Multi-Dimensional Extreme Value Theorem

Question

The following is the beginning of the proof in the lecture notes of the Multi-Dimensional Extreme Value Theorem:

$$
\begin{array}{l}{\text { Proposition } 4.20 \text { Let } X \text { be a closed bounded set in } \mathbb{R}^{m}, \text { and let } f: X \rightarrow \mathbb{R}^{n}} \\ {\text { be a continuous function mapping } X \text { into } \mathbb{R}^{n} . \text { Then there exists a point }\mathbf{w}} \\ {\text { of } X \text { such that }|f(\mathbf{x})| \leq|f(\mathbf{w})| \text { for all } \mathbf{x} \in X .} \\ \\{\text { Proof: Let } g: X \rightarrow \mathbb{R} \text { be defined such that }} \\ {\qquad g(\mathbf{x})=\frac{1}{1+|f(\mathbf{x})|}} \\ {\text { for all } \mathbf{x} \in X . \text { Now the function mapping each } \mathbf{x} \in X \text { to }|f(\mathbf{x})| \text { is continuous }} \\ {\text { (see Lemma 4.6) and quotients of continuous functions are continuous where}\\ \text{ they are defined (see Lemma }4.5) .}\end{array}
$$
$$
\begin{array}{l}{ \text { It follows that the function } g: X \rightarrow \mathbb{R} \text { is }} {\text { continuous. }} {\text { Let }} { m=\inf \{g(\mathbf{x}): \mathbf{x} \in X\} .} \\ {\text { Then there exists an infinite sequence } \mathbf{x}_{1}, \mathbf{x}_{2}, \mathbf{x}_{3}, \ldots \text { in } X \text { such that }} \\ {\qquad g\left(\mathbf{x}_{j}\right)<m+\frac{1}{j} \\ \text{for all positive integers }j.}\end{array}
$$

How do we know that such a sequence exists?

Answer 1

This follows definition of infimum (you do not need continuity of $g$ for this part).
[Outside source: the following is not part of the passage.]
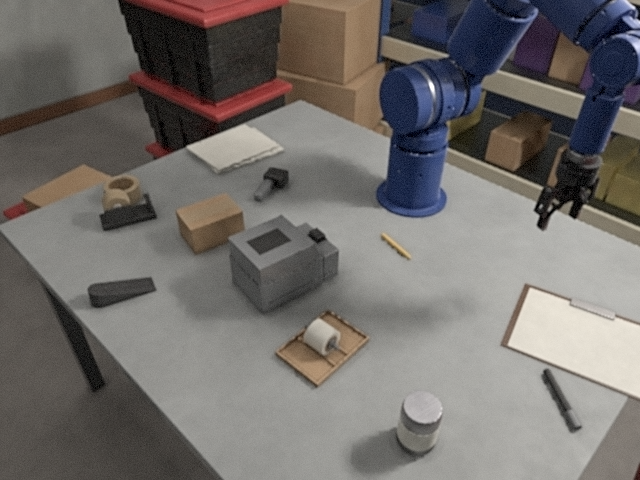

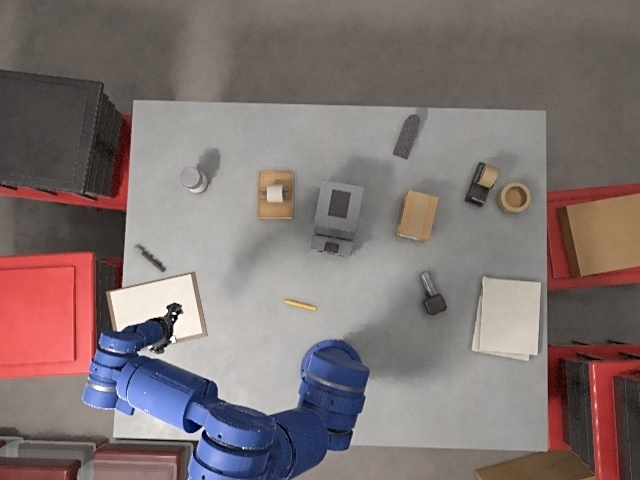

Suppose that there exists some $j\in\mathbb{N}$ such that for all $x\in X$ $$|g(x)| \geq m + \frac{1}{j}$$ but then for any $\epsilon >0$, in particular take $\epsilon$ small enough so that $\frac{1}{j} - \epsilon >0$, we have $$m = \inf_{x\in X} |g(x)| \geq m + \frac{1}{j} - \epsilon > m$$ a contradiction. Thus there must be some $x_j$ such that $$|g(x_j)| < m + \frac{1}{j}$$ Then you use continuity to conclude that if $x_j \rightarrow x^*\in X$ (by compactness), then $$m \leq \lim_{j\rightarrow \infty} |g(x_j)| = g(x^*) \leq \lim_{j\rightarrow \infty}(m+\frac{1}{j}) = m$$ therefore $|g(x^*)| = m$.